Allie walked around the perimeter of the table, pouring white wine into everyone's glass. When she passed Angus, he grabbed at her sweater. "And what about me?"
"You have grape juice. You can't have any alcohol with your
heart medication."
"I would ha' rather skipped the pills," he muttered.
She set the decanter down next to the turkey and raised her glass. "Well," she said, smiling around the table. "On behalf of Cam, we're very glad you all could come here this year for another Thanksgiving. And for those of us who--who could not be with us this year, our thoughts are with you." She turned to Jamie. "I thought you might like to carve."
Jamie took the sterling utensils Allie offered. He could hear the gravy bubbling on the stove in the kitchen, the chatter at the table, and the drone of the sports announcers on the television. He glanced down at the turkey, already skinned by Allie for nutritional purposes, its pale white breast beneath his outstretched hand. He dropped the fork and touched his fingers to the curve, thinking of Maggie's skin, Maggie's throat. Then he dropped the knife and bolted up the stairs.
Allie found him sitting on the edge of the bathtub. He felt her take a seat beside him. She reached for his hand and pressed something greasy and slippery into it. He looked down to see the wishbone. "Ellen carved," she said. "But I thought you might appreciate this."
He smiled, feeling better than he had all day. She was something, this little cousin-by-marriage. "Maggie liked the wishbone, but we used to decide together on the wish.

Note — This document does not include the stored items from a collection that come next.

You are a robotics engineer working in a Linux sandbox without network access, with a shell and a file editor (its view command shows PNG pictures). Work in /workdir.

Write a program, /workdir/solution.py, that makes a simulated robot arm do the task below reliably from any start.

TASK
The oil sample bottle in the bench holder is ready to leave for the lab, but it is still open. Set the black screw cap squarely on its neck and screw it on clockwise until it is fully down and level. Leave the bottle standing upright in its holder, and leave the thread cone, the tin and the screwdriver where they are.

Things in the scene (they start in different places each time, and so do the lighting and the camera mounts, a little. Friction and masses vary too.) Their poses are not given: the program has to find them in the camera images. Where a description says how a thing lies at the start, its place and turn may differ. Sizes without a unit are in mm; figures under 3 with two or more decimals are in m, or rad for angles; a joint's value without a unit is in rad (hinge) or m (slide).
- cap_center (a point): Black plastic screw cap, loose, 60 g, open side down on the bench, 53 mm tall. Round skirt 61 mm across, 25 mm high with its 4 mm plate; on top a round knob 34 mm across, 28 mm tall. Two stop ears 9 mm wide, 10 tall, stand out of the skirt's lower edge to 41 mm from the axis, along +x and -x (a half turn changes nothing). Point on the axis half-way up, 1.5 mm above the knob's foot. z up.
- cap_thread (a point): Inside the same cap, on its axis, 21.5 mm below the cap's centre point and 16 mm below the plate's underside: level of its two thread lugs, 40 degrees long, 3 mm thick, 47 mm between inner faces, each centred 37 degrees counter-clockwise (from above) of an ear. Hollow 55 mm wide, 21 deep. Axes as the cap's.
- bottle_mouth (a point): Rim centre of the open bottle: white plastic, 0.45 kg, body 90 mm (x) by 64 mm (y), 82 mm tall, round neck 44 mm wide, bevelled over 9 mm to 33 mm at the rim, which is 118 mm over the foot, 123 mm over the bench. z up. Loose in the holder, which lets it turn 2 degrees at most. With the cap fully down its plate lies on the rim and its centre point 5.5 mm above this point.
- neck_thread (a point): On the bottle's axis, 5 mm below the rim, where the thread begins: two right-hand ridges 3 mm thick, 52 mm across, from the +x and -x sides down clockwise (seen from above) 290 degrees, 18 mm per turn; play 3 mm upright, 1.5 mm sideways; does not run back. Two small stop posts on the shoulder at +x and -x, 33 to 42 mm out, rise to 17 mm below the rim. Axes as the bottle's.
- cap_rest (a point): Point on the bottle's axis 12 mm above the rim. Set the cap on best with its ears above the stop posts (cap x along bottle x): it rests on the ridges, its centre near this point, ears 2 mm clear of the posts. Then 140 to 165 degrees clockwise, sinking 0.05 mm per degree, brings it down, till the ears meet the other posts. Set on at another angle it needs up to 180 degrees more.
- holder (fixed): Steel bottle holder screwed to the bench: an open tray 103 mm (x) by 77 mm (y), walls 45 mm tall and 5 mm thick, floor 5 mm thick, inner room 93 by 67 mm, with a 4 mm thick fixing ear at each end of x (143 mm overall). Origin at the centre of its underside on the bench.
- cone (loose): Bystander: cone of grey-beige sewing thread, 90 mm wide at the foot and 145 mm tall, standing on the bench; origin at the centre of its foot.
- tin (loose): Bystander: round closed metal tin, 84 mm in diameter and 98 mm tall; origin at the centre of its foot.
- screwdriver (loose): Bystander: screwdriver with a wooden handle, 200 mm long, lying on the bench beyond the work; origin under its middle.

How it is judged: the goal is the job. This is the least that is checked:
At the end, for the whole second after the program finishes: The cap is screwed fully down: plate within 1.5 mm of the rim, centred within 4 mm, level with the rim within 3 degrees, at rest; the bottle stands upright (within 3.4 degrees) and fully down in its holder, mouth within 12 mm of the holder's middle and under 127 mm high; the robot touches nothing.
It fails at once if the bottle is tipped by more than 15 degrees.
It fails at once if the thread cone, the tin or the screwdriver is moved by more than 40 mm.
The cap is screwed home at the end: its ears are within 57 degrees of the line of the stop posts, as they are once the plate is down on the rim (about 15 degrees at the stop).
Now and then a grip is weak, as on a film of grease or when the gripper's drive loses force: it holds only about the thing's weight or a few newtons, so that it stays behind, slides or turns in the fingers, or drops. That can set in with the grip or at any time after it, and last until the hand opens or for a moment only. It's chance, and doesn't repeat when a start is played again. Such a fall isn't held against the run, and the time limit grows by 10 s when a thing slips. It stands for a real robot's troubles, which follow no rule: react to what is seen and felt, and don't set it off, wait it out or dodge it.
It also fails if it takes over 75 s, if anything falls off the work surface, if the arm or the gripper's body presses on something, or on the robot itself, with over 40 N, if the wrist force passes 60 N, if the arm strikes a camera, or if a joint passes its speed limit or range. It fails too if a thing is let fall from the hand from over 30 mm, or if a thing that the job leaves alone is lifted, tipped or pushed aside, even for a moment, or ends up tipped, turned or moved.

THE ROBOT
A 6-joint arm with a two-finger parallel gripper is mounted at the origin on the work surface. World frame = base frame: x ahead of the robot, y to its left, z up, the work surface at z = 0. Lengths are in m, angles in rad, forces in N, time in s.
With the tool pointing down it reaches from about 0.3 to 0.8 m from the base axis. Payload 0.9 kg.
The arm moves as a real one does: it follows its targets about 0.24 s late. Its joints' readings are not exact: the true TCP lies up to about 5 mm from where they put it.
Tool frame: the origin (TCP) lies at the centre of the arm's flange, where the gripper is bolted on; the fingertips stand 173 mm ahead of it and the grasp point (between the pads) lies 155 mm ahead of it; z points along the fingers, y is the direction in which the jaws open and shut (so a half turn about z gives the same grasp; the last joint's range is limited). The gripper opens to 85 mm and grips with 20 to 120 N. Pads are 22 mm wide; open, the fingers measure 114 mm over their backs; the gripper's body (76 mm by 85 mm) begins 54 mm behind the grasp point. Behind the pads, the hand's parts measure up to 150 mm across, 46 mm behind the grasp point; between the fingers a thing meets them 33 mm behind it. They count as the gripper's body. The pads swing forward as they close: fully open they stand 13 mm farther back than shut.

She said we both had to wish for the same thing, so that no matter who won, it would be guaranteed to come true."
"Should I guess?" Allie asked. "World peace? Winning the lottery?"
"We used to wish for kids," Jamie said, glancing up at her. "So I guess neither of us won." He traced the shape of the wishbone with his finger. "How come Cam doesn't take Thanksgiving off?"
"It's that or Christmas."
"He could take both days and dock his pay."
"But who'd watch the town?" Allie grinned. "It's like being married to a doctor. When someone's having a baby, it isn't going to wait for Thanksgiving to be over. Same for robberies and car accidents and the rest."
"All the same, he ought to be watching you."
Allie turned a shade of pink. She took the wishbone from Jamie. "Name your poison," she said, gripping her fist around one tine.
Jamie thought for a moment. Then he wrapped his hand around the other fork of the wishbone, flexing it slightly to gauge the tension. "Let's hope that the people we're crazy about come back to us," he said. "Soon."